I Built a Support Agent That Never Forgets Every engineer knows the frustration of broken support systems. Customers repeat the same issue, agents dig through old tickets, and chatbots spit out generic answers. I wanted to fix that by building something different: a support agent that doesn’t forget. What the System Does and How It Hangs Together The system is a customer support agent powered by…

Engineers often grapple with inadequate support systems, where customers repeat issues, agents sift through outdated tickets, and generic chatbots provide unsatisfactory answers. The author sought to construct a support agent that retained information from previous interactions, addressing this prevalent problem. The system employs Hindsight, a customer support agent powered by artificial intelligence, which retains data from prior tickets, gauges frustration levels, and recalls effective solutions from the past.
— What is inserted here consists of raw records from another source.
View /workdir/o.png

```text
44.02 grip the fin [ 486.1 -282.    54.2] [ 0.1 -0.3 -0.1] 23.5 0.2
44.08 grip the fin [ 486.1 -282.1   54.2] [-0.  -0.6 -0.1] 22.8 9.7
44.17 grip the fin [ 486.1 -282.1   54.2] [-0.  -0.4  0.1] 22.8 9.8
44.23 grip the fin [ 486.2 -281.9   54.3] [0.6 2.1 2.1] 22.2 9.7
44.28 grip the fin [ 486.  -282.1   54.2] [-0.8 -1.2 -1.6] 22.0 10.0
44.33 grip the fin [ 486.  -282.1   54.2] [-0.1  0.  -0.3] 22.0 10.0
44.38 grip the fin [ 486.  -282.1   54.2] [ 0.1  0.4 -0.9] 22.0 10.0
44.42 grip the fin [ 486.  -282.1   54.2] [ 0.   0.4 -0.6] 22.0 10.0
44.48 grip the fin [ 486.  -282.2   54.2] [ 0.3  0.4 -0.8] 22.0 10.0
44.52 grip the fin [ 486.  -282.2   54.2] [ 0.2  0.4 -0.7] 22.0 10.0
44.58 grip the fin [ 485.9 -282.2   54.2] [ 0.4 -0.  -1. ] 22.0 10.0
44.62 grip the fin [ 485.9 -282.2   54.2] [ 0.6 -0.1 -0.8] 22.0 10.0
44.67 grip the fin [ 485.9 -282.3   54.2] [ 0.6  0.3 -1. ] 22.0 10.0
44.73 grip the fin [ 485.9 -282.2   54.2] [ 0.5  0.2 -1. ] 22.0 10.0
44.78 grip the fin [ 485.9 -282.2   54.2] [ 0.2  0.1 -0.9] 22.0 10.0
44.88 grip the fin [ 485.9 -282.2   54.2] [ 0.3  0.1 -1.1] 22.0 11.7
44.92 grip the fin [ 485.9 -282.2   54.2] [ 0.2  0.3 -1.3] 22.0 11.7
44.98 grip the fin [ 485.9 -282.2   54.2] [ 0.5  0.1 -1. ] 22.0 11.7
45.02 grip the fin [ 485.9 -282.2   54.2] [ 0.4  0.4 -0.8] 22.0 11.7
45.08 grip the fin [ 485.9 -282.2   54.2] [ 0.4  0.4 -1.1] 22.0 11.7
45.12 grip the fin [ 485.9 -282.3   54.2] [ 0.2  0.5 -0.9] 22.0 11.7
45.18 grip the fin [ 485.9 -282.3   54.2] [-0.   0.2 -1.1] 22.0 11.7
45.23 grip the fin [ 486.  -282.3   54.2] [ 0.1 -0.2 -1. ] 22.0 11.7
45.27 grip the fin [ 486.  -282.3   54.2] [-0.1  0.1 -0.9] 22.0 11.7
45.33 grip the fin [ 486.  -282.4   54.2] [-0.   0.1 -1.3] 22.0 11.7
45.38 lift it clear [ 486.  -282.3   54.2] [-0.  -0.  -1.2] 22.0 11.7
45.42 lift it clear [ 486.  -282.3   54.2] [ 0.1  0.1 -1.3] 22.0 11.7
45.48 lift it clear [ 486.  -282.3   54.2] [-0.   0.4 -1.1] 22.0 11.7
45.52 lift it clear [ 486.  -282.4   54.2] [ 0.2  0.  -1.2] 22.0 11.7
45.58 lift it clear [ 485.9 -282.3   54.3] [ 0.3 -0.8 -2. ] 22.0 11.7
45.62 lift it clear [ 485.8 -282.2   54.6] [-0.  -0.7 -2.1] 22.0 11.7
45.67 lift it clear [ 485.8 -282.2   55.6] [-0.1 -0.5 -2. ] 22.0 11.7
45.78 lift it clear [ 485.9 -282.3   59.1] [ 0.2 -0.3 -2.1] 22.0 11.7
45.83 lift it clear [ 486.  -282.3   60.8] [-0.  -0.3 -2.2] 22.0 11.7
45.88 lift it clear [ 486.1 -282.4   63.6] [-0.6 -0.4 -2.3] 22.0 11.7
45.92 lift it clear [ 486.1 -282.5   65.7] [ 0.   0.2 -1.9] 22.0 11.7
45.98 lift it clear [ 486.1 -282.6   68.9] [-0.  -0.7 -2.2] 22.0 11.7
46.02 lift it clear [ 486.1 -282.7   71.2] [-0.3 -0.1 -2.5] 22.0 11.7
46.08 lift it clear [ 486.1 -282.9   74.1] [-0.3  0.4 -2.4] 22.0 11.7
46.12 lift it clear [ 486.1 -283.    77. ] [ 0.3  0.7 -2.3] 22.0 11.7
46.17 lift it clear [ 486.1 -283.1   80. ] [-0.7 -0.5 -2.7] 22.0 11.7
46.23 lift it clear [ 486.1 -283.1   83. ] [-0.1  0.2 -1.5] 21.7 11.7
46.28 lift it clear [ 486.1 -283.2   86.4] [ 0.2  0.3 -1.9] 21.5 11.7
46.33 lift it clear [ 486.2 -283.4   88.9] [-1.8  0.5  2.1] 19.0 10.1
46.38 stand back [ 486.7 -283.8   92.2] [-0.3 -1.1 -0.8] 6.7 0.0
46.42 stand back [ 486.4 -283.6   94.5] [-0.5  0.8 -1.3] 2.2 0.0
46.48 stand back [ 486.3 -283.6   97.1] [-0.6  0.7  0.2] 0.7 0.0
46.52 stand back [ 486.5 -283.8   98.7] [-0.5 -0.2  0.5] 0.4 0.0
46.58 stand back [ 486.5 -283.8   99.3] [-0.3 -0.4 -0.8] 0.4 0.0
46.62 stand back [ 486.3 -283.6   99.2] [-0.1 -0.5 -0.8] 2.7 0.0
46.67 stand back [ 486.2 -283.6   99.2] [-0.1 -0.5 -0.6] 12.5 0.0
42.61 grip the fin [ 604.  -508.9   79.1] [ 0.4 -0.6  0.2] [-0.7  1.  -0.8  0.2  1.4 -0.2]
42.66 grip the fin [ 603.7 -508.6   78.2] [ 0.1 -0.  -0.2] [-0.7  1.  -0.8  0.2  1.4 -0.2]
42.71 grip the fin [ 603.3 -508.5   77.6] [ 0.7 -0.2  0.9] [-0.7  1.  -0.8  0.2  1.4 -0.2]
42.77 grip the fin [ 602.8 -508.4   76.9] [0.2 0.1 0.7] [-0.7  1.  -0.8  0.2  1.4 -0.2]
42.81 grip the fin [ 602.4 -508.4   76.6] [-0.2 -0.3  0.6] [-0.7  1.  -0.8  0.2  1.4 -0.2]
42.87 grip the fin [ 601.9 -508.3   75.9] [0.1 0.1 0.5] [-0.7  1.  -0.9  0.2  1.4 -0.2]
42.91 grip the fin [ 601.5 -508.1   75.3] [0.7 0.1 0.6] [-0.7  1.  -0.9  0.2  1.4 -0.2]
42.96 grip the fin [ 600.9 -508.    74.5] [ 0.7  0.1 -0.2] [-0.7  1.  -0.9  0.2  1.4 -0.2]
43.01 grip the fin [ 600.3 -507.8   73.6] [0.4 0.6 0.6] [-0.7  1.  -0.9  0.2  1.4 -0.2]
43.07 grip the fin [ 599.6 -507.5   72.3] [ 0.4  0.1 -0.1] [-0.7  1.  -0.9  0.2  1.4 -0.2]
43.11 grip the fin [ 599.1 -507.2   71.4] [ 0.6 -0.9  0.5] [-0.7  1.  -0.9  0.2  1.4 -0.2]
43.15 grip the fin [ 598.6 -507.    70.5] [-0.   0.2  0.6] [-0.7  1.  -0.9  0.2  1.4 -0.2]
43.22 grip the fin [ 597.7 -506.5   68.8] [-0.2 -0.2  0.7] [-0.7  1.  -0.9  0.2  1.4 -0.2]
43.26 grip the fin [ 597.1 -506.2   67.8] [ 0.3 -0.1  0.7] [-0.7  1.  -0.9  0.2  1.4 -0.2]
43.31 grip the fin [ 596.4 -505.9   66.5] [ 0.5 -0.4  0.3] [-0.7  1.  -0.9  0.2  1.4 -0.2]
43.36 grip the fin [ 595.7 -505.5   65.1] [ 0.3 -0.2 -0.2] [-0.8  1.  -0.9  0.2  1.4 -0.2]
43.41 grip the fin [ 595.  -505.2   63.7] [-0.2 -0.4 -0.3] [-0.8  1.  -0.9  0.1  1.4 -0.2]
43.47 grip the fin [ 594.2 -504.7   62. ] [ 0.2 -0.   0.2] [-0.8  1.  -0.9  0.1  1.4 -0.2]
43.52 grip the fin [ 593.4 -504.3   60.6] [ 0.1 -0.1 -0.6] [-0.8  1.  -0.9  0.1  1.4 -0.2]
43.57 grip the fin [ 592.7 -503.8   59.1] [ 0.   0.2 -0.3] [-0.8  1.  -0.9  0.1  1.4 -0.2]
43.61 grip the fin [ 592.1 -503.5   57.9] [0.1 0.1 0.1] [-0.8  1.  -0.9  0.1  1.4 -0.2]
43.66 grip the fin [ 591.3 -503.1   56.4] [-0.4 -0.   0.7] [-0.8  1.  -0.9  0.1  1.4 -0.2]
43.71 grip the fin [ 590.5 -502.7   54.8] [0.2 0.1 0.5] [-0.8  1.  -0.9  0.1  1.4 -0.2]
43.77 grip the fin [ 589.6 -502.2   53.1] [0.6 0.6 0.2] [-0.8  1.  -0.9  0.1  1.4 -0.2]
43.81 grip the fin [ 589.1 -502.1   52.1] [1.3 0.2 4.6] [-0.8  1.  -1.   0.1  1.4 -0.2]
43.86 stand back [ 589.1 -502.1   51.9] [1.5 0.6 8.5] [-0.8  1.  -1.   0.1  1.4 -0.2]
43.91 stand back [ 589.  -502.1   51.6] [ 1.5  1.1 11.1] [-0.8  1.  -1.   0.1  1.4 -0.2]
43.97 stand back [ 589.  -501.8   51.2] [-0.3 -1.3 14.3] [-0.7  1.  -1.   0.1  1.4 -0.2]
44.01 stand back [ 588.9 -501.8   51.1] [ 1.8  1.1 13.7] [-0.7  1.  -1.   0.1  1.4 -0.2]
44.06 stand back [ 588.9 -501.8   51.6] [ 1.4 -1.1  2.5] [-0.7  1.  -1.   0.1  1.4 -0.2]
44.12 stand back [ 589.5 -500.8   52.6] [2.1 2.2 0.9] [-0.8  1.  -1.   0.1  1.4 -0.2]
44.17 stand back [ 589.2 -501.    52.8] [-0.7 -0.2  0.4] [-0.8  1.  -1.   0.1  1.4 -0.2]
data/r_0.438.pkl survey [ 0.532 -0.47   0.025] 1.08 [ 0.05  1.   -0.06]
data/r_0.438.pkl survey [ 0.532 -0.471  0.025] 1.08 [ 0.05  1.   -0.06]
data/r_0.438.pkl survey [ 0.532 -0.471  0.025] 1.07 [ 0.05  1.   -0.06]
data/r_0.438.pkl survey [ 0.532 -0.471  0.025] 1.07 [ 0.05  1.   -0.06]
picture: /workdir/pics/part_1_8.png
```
Over time, the system discerns patterns, such as the most efficient fixes and appropriate tones to calm irate users. The architecture comprises three layers: the language model (LLM) layer for natural conversation, Hindsight memory layer for recalling and learning, and the support API integration layer for ticket generation, updates, and resolution tracking.

This modular design ensures a clean separation of concerns, with the LLM responsible for language processing, Hindsight for context management, and the APIs handling business logic. The key challenge was devising a structured memory system. Instead of employing a jumbled collection of transcripts, each ticket interaction is documented with metadata, including the customer ID, issue type, resolution outcome, and sentiment score.

This enables the agent to retrieve relevant information intelligently. For example, if a customer reports a login issue, the agent can review all previous login-related tickets and propose the fix that proved most effective. Sentiment analysis was another critical aspect. Integrating a lightweight sentiment classifier allowed the agent to adapt its tone based on the customer's frustration level.

High frustration would trigger an empathetic response, while neutral sentiment would prompt a concise answer. The author demonstrated how this memory-powered support system could deliver a more human-like experience. For instance, in an e-commerce delivery issue, the agent could recall past delivery delays for the customer and promptly escalate the matter to logistics, resulting in a quicker resolution.

Similarly, in a software bug recurrence scenario, the agent could recognize the customer's previous encounter with a similar bug and offer a well-known workaround, demonstrating the agent's recognition of the customer's situation. The billing dispute scenario further highlighted the agent's consistency by applying the same resolution path to past issues.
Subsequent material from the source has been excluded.